- Cover art for "When I See It" demo

Song by the Weeknd

from the album Beauty Behind the Madness
- Released: August 24, 2015
- Recorded: 2014
- Genre: Alternative R&B; hip-hop;
- Length: 5:34
- Label: XO; Republic;
- Songwriters: Abel Tesfaye; Kanye West; Christopher Pope; Carlo Montagnese; Carl Marshall; Michael Dean; Noah Goldstein; Robert Holmes;
- Producers: The Weeknd; Kanye West; Che Pope; Illangelo; Mike Dean; Noah Goldstein; Omar Riad;

Music video
- "Tell Your Friends" on YouTube

= Tell Your Friends (song) =

2015 song by the Weeknd

"Tell Your Friends" is a song by Canadian singer-songwriter the Weeknd from his second studio album, Beauty Behind the Madness (2015). The Weeknd co-wrote the song with Kanye West, Che Pope, Illangelo, Mike Dean, and Noah Goldstein, (Note: Find additional credits for the song on the BMI Repertoire by searching the work number #20502911.) co-producing it with Pope, West, Omar Riad, Illangelo, Dean, and Goldstein. The track samples "Can't Stop Loving You" by Soul Dog, with its writers Carl Marshall and Robert Holmes receiving songwriting credits. A live remix of the song with American rapper Nas was performed at the 2016 Met Gala Ball. In November 2015, American rapper Fabolous released his remix of the song, which appeared on his mixtape, Summertime Shootout.

== Background ==
"Tell Your Friends" originated as a demo by Kanye West, titled "When I See It". West released his version as a single on his SoundCloud account on October 19, 2015, alongside a remix of the song "Say You Will".

== Music video ==
The music video for "Tell Your Friends", directed by Grant Singer, was released on August 24, 2015. The music video also features another track from Beauty Behind the Madness, "Real Life" which is played at the end of the video while the Weeknd is driving out into the night. As of February 2025, the video has surpassed over 80 million views.

=== Synopsis ===
The video begins with the Weeknd walking into foreground holding a shovel, appearing to be burying himself, supposedly the previous iteration of himself of the Kiss Land era. He sticks the shovel in the sand and starts to walk away from where he is buried while performing to the song. A weird looking skinny man approaches his direction before getting shot by the Weeknd.

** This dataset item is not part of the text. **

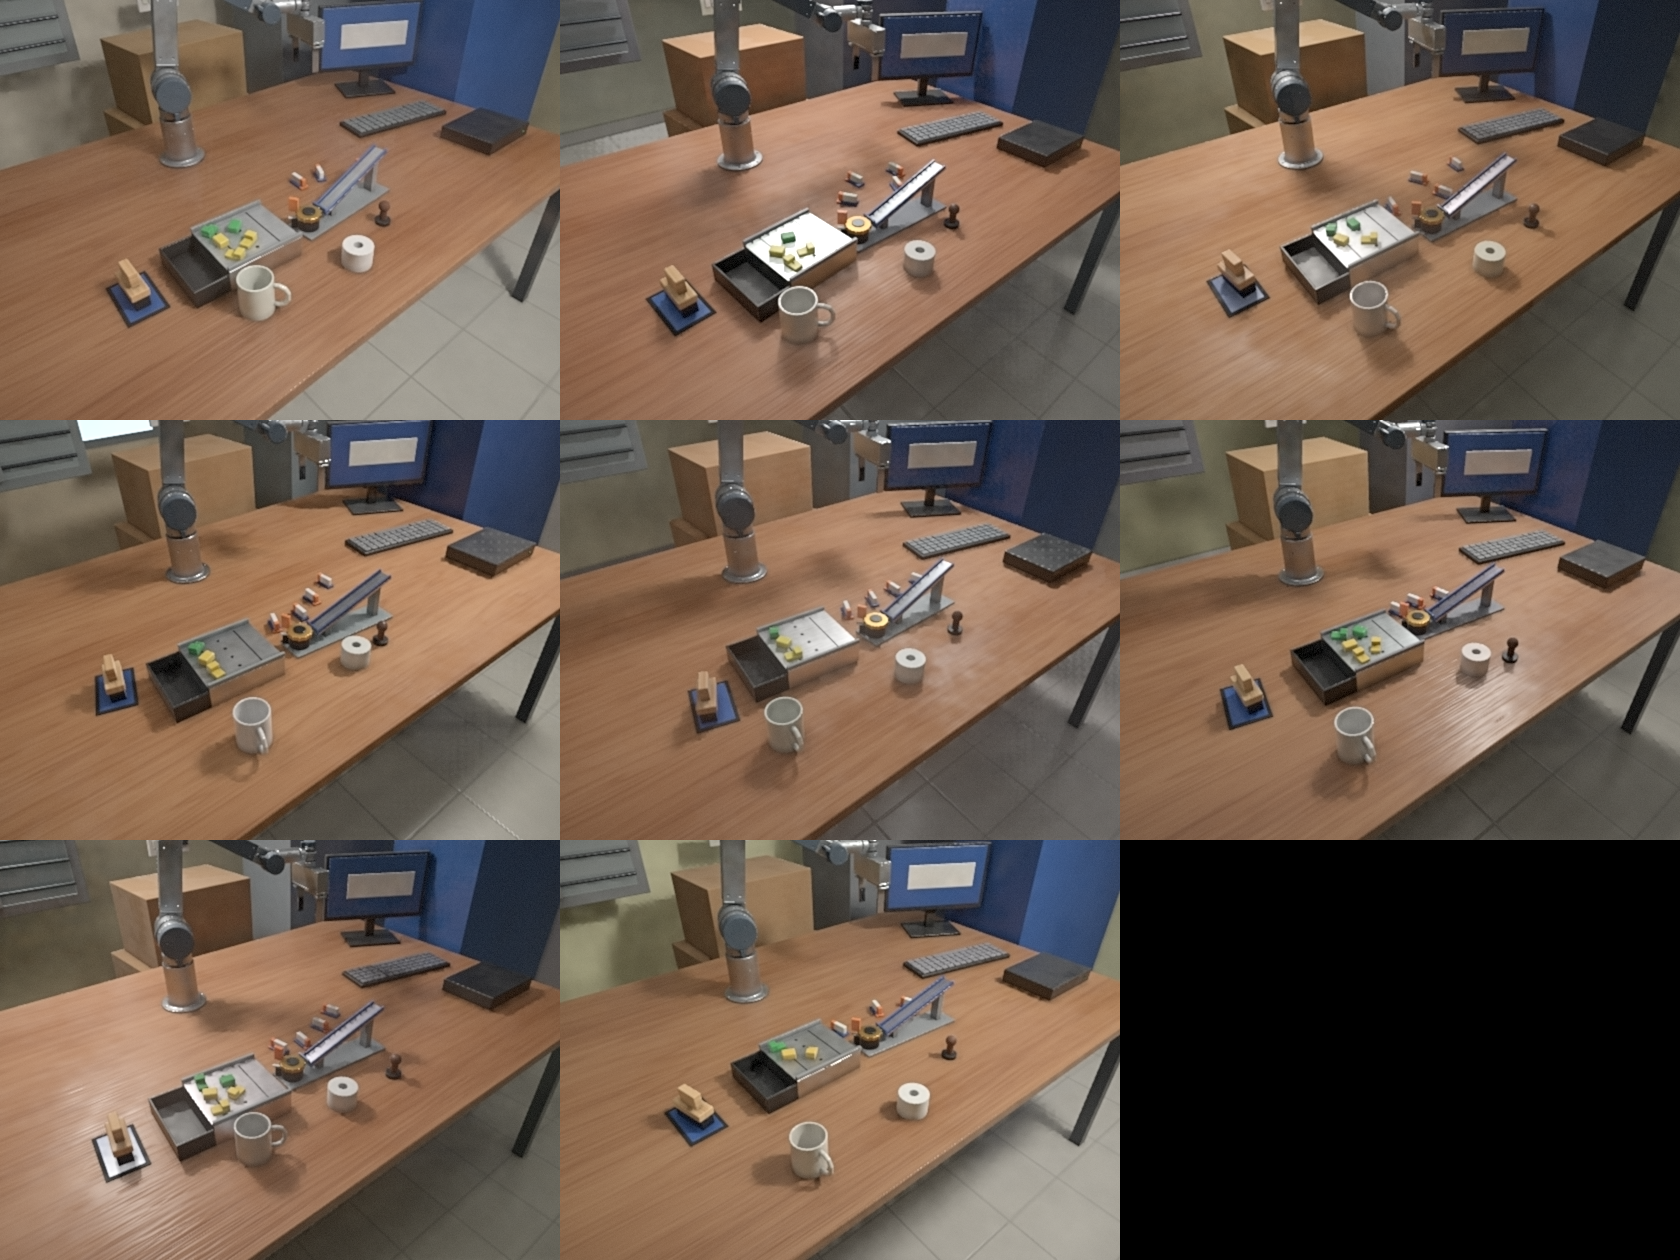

The Weeknd gets closer standing over him, looks down at the body and shoots him again. Another song, "Real Life", plays at the end of the video as he walks back to where his car is parked. The Weeknd then gets into the car and starts driving out into the night.

== Charts ==

=== Weekly charts ===

| Chart (2015) | Peak position |
|---|---|
| Canada Hot 100 (Billboard) | 44 |
| Sweden (Sverigetopplistan) | 100 |
| UK Singles (Official Charts) | 74 |
| US Billboard Hot 100 | 54 |
| US Hot R&B/Hip-Hop Songs (Billboard) | 19 |

=== Year-end charts ===

| Chart (2015) | Position |
|---|---|
| US Hot R&B Songs (Billboard) | 30 |

== Certifications ==

| Region | Certification | Certified units/sales |
| Canada (Music Canada) | Gold | 40,000^{‡} |
| New Zealand (RMNZ) | Gold | 15,000^{‡} |
| United Kingdom (BPI) | Silver | 200,000^{‡} |
| United States (RIAA) | Platinum | 1,000,000^{‡} |
^{‡} Sales+streaming figures based on certification alone.